Ударил свирепо, взаправду. Невеста корчилась, рыдала, под глазом синело, из разбитой губы текла кровь. Не пытается бежать, звать на помощь, бить в ответ. Толком даже не закрывается – чует вину, чмо. Вместо лица перед глазами стояло свиное рыло, из светлых волос пробивались бараньи рога. Когда я оторвал тело от земли, ухватившись за шею, об пол слабо зацокали начищенные копытца. Красная вспышка – и тишина. Я лежу, уткнувшись в подол платья, а Сашина окровавленная, стремительно теряющая тепло рука обнимает меня.

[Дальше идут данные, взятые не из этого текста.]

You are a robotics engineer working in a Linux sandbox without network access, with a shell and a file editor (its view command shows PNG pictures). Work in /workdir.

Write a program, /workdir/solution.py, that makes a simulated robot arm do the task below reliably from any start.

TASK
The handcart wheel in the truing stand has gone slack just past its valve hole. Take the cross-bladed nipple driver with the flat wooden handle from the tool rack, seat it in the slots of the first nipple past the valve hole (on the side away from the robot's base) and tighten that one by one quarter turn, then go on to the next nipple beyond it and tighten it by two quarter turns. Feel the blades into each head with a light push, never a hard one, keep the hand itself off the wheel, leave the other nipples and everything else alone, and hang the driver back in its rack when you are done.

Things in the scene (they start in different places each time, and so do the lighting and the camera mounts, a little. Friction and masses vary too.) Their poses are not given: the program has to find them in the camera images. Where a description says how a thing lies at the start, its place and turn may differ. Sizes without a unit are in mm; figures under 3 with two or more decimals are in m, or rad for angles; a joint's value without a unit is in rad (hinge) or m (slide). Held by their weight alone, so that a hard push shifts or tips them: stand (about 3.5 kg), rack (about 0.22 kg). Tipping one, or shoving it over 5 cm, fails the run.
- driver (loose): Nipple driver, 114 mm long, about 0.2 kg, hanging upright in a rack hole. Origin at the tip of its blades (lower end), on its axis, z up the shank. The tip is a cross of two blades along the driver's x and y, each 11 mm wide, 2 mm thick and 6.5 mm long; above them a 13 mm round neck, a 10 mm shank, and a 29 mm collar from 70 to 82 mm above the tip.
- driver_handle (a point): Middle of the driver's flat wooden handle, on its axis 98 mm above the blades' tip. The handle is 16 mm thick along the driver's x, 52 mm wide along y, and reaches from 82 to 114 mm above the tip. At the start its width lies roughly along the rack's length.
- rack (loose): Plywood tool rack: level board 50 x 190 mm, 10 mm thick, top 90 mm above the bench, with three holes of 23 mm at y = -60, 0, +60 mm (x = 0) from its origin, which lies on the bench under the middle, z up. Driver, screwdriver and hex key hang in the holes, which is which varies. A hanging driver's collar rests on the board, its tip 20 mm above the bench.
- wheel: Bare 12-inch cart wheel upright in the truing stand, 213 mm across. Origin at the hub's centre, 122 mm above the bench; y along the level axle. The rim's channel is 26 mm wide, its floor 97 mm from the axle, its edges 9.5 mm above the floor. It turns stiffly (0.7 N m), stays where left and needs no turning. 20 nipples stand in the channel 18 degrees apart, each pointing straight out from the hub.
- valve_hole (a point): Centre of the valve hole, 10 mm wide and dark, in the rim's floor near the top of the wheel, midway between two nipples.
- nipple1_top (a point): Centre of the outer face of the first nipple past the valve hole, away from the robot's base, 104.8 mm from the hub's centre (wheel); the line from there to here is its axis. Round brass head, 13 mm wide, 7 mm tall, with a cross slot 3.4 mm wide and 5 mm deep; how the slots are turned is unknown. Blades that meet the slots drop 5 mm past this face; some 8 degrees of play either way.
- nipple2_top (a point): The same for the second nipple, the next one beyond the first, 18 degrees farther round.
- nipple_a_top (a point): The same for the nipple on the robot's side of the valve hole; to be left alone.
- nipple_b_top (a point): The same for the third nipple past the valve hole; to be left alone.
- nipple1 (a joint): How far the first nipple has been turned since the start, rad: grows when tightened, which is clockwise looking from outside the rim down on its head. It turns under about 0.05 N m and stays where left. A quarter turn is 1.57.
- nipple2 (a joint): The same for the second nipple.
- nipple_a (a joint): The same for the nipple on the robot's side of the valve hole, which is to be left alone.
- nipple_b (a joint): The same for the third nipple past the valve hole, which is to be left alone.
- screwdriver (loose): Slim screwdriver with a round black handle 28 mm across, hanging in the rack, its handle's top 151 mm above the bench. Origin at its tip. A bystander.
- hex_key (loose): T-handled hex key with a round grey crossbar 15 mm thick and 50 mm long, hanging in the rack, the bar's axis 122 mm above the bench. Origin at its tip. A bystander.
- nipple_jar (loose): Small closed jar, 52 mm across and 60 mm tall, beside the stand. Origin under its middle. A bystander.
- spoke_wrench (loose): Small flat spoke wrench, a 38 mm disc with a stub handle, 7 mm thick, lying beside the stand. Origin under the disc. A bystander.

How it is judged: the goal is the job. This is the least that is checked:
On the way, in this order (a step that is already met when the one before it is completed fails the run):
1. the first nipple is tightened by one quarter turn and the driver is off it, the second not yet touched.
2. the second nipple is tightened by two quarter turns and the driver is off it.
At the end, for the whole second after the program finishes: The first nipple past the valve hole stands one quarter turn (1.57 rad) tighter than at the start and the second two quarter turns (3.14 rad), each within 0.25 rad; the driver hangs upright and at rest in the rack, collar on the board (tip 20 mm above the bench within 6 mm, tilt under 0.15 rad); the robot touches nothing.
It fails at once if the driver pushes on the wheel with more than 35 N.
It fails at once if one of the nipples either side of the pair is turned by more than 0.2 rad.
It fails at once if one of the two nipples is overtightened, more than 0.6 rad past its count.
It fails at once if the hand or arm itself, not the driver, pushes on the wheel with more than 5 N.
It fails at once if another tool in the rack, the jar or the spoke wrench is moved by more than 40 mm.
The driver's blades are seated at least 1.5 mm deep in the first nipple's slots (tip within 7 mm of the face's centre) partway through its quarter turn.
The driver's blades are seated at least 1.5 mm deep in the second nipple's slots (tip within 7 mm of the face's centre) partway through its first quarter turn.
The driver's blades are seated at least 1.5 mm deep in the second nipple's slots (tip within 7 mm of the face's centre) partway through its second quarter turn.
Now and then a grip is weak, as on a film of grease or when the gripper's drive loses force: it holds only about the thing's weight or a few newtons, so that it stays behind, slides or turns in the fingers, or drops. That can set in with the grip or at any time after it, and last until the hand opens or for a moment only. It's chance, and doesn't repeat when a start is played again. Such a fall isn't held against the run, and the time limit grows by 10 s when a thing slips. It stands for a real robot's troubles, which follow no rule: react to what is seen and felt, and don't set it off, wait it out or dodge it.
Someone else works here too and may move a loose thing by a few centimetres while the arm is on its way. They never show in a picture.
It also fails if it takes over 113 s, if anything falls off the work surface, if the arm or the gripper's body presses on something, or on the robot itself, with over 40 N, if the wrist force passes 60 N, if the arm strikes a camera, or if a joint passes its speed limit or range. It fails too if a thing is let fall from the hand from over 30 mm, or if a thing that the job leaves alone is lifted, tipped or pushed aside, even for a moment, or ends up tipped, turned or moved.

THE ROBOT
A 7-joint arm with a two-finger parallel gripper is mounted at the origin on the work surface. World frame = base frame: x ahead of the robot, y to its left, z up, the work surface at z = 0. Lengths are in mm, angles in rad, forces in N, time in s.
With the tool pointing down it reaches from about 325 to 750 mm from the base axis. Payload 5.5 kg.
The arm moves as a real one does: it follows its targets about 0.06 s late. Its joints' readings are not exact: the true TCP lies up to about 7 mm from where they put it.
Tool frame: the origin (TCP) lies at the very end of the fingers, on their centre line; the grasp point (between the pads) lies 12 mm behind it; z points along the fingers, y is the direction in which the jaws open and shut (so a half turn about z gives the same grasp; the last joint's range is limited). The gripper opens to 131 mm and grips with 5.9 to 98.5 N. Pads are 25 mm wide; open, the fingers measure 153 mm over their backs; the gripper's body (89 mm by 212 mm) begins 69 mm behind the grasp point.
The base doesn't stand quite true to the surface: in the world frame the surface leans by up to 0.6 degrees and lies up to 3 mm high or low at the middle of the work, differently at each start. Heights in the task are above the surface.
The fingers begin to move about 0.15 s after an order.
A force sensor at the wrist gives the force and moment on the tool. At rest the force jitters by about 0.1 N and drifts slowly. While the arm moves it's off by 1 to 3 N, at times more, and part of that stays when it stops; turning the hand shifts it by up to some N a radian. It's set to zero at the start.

Следакам так и сказал: ребята, черти. Жена моя бывшая, трупешник этот. Не знаю, чего они за мной бегают. Рядятся в невесту, вынимают душу. Экспертизы признают меня вменяемым, следаки гогочут, мол, симулянт.
Хорошо им смеяться, когда черта в глаза не видели. Незадолго до суда теща привела Лену – может, квартиру мою хотели, кто знает. Дочка совсем большая, смотрит на меня со скукой, мнет челюстями жвачку, к худым щекам липнет розовый пузырь. Я валюсь на пол и кричу – это белое облако оборок ей к лицу, как никому прежде.
Шпицберген
На две комнаты четверо взрослых – математика страдания. Ждали квартиру от бабушки мужа, а пока жили у моих родителей. Бабушке здоровья желали, не изверги же. Крепились в двушке, тесноте, шуме. Бегали в туалет по очереди, зажав носы. Обляпывали жиром печку. Только соберешься помыть – мать уже оттирает, глаза под лоб закатывает. В воскресенье утром хорошо, никого нет. Начинаешь с мужем ласкаться, только распаляешься – и вот скрипит входная дверь, шелестят пакеты из магазина. Родители весело переругиваются друг с другом, мандарины, черт бы их побрал, не те. Муж в потолок глядит, не на меня.
– А внуки когда? – отец, бывает, не выдержит, да и спросит.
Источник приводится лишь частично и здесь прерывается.